Americans for Tax Reform and Digital Liberty submitted comments to the Federal Communications Commission in support of allowing use of the 12.2–12.7 GHz band by satellite providers. Satellite use in this spectrum holds the potential for many applications whereas incumbents have failed to engage in widespread use of it. 

You can read our comments below or as a pdf by clicking HERE

July 07, 2021


Marlene H. Dortch
Federal Communications Commission
45 L Street, N.E.
Washington, DC 20554

Re: Expanding Flexible Use of the 12.2-12.7 GHz Band, WT Docket No. 20-443; Expanding Flexible Use in Mid-Band Spectrum Between 3.7-24 GHz, GN Docket No. 17-183

Dear Acting Chairwoman Rosenworcel,

The undersigned have a fulsome record supporting the Federal Communications Commission’s efforts to expand access to spectrum that will allow 5G services. During the request for comments in RM-11768 the Multichannel Video and Data Distribution Service (MVDDS) petition for rulemaking that included requests for two-way mobile broadband service in the 12.2-12.7 GHz band, we respectfully requested that the Commission deny the MVDDS petition.

Today, we renew our request to deny MVDDS use of the 12.2-12.7 for two-way mobile broadband service, or 5G services. We believe this throws unnecessary uncertainty into a nascent technology and market which is already demonstrating great promise towards injecting competition in the market and closing the digital divide.

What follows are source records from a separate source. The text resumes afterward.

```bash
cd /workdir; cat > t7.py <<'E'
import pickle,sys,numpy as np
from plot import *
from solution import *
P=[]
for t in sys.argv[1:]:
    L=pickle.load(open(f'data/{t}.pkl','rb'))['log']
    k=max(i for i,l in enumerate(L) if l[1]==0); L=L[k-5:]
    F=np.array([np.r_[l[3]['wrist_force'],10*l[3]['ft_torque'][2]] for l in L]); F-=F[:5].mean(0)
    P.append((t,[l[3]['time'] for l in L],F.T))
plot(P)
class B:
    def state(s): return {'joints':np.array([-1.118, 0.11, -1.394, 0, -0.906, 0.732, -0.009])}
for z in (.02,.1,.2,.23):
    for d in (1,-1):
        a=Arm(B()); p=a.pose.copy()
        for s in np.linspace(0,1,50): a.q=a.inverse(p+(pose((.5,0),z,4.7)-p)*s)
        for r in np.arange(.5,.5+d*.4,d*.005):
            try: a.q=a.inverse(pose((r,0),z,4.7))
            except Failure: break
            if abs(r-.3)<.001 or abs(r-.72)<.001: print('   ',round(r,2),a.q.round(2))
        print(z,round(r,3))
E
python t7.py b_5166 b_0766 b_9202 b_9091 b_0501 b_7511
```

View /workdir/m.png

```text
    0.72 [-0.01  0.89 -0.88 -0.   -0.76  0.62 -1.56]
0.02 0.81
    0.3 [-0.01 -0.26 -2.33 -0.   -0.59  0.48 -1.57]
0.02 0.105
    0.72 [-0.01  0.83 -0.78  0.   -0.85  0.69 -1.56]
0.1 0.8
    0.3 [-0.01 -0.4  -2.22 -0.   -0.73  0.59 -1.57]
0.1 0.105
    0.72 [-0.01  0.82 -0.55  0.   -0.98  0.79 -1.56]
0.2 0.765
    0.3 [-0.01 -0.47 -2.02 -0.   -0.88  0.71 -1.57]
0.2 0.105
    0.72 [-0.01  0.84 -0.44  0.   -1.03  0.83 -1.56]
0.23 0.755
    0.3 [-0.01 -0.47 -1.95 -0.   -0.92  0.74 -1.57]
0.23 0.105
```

We understand and support the Commission’s goals of finding maximum efficient uses for scarcely available spectrum bands, however, the threat alone of interference to newly launched satellite networks could greatly damage the FCC’s priorities of universal connectivity and broadband competition.

The FCC has made leaps and bounds in connecting the unconnected in unprecedented times. One of the ways the Commission has pursued these goals is by approving novel provisions of broadband service. As such, in 2018 the FCC licensed several Low Earth Orbit (LEO) non-geostationary orbit (NGSO) satellite constellations that will utilize the 12Ghz band, which is shared with Direct Broadcast Satellite (DBS), in order to provide high-speed broadband internet to rural and remote users to help close the digital divide.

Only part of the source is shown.